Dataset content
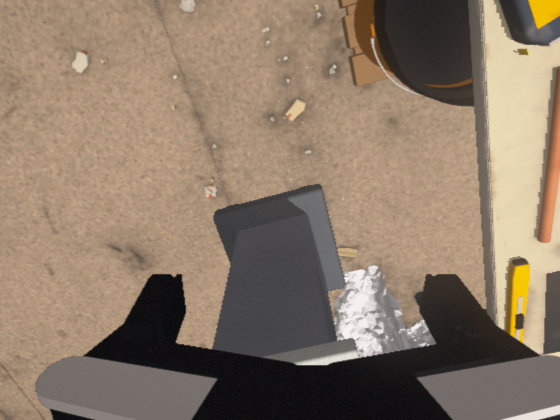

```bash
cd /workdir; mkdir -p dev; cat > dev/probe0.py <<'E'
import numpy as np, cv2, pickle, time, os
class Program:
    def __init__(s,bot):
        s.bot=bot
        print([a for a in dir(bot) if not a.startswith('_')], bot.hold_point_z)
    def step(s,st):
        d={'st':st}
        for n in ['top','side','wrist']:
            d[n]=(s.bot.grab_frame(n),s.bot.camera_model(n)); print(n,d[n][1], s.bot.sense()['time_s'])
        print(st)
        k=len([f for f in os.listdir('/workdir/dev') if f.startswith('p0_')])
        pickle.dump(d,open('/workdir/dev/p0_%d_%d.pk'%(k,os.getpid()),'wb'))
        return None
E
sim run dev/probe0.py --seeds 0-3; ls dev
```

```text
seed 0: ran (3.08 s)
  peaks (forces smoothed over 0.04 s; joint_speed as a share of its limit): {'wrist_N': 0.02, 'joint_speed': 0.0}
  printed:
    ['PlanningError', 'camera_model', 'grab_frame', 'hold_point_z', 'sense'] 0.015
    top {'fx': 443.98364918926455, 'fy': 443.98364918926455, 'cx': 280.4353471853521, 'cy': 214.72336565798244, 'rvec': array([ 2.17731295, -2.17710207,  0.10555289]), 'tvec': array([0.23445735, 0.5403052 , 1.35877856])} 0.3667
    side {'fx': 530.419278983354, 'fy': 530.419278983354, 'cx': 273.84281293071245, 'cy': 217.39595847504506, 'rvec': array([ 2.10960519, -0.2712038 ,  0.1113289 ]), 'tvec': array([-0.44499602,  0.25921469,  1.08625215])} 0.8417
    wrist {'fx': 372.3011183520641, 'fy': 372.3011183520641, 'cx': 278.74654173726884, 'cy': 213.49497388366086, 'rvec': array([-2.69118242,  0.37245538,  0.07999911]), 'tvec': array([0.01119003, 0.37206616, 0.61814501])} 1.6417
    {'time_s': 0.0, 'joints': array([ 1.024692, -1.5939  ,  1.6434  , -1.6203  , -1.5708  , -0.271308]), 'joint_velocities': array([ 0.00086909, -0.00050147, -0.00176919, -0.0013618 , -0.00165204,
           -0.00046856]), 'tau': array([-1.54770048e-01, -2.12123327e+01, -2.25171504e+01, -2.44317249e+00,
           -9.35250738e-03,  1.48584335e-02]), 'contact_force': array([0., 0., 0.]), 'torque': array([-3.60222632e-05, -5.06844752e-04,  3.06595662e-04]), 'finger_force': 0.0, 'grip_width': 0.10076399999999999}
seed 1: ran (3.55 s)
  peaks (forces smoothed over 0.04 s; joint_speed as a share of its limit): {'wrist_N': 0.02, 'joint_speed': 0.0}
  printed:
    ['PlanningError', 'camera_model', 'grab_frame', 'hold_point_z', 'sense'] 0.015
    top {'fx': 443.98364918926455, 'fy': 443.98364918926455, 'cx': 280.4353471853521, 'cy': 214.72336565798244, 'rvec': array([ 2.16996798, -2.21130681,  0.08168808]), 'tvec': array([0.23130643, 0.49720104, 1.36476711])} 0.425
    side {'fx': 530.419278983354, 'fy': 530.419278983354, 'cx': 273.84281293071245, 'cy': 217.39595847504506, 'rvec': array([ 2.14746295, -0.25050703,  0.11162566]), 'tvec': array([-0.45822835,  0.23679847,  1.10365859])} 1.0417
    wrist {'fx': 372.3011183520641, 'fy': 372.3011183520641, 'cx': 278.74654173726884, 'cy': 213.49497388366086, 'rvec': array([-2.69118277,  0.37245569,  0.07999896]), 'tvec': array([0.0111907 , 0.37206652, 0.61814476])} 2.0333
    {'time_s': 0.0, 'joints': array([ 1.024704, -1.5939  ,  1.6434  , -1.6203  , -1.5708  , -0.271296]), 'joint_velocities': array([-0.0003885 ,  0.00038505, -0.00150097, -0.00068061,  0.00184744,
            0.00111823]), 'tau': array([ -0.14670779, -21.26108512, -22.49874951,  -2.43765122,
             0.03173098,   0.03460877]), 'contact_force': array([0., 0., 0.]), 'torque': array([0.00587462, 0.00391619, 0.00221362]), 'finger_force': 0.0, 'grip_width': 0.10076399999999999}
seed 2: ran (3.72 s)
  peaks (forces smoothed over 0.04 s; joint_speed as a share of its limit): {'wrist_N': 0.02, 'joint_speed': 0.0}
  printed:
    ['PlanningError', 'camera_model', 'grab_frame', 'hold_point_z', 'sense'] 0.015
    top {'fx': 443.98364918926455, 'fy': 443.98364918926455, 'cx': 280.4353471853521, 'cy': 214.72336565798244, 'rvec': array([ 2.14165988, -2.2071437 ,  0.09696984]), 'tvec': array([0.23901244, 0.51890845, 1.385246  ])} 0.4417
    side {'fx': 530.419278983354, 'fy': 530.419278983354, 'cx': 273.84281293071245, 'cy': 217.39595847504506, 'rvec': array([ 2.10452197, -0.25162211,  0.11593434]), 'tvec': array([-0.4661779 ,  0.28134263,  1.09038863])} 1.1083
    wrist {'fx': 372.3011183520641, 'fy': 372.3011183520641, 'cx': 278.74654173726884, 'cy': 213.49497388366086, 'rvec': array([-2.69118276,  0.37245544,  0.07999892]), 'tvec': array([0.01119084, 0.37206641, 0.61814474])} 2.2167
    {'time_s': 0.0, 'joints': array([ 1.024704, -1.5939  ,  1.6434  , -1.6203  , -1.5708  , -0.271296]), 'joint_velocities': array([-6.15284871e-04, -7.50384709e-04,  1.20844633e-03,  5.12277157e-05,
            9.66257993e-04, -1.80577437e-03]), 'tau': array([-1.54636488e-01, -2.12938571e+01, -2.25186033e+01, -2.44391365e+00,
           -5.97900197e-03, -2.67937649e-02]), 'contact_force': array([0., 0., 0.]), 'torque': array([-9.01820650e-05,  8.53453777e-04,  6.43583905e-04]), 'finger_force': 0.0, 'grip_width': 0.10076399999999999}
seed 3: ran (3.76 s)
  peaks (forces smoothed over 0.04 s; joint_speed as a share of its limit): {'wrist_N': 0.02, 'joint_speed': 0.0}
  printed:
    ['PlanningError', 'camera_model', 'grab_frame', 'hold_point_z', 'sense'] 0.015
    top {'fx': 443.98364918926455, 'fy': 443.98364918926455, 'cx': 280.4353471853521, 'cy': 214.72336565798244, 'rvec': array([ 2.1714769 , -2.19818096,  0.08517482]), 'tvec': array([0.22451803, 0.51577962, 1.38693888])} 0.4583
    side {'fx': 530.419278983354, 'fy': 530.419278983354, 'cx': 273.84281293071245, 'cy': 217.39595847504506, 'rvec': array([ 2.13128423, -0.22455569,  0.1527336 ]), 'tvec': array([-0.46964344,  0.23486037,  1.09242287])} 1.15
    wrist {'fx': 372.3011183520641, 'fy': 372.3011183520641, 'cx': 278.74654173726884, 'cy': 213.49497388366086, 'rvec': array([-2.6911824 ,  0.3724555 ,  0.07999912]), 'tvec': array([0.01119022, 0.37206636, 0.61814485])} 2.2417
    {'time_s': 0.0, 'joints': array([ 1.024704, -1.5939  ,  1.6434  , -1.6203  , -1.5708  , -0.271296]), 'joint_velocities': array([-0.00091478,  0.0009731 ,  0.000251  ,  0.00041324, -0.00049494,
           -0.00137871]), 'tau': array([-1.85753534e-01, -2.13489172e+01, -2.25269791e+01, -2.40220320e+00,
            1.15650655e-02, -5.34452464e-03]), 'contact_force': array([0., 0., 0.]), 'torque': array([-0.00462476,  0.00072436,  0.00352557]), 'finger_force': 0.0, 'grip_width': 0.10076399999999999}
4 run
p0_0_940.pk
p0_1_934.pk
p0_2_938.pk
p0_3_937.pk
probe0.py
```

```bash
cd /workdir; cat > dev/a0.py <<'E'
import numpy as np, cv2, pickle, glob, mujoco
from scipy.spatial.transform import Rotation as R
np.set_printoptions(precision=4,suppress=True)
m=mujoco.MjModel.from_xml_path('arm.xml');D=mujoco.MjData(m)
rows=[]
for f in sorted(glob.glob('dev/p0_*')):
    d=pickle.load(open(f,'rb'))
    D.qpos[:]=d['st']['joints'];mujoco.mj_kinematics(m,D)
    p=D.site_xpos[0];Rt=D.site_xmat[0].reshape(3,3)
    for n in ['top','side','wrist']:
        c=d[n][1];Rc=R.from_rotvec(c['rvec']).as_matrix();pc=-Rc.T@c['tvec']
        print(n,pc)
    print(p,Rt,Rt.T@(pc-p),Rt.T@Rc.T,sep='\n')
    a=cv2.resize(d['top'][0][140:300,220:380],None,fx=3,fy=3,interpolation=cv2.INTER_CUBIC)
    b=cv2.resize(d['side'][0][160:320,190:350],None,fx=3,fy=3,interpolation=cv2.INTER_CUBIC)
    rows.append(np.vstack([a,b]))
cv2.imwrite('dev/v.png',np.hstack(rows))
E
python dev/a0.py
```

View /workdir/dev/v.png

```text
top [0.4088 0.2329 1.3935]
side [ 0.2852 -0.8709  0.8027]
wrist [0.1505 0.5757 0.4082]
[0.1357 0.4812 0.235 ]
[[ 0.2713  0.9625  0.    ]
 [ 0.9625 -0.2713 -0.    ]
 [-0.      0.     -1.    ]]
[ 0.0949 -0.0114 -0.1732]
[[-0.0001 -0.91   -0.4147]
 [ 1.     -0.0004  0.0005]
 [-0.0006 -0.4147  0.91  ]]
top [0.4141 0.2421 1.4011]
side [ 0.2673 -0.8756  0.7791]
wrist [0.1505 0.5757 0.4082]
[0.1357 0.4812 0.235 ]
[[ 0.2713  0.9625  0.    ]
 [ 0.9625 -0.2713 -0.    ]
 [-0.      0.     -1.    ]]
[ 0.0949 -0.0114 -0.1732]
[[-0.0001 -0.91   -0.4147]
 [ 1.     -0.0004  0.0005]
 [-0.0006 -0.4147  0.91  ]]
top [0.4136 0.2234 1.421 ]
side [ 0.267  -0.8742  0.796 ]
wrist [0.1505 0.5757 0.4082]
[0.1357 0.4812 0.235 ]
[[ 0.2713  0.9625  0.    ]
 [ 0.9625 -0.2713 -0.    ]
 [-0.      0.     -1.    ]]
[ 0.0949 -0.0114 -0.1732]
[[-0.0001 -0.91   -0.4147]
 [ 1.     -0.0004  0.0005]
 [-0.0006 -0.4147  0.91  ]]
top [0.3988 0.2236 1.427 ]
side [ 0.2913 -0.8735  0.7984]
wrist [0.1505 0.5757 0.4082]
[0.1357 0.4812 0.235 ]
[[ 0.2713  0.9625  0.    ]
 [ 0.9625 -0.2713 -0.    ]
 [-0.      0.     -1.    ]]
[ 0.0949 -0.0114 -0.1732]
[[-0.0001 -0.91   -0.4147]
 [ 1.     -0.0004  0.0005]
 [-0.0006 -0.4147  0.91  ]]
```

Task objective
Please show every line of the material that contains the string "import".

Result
import numpy as np, cv2, pickle, time, os
import numpy as np, cv2, pickle, glob, mujoco
from scipy.spatial.transform import Rotation as R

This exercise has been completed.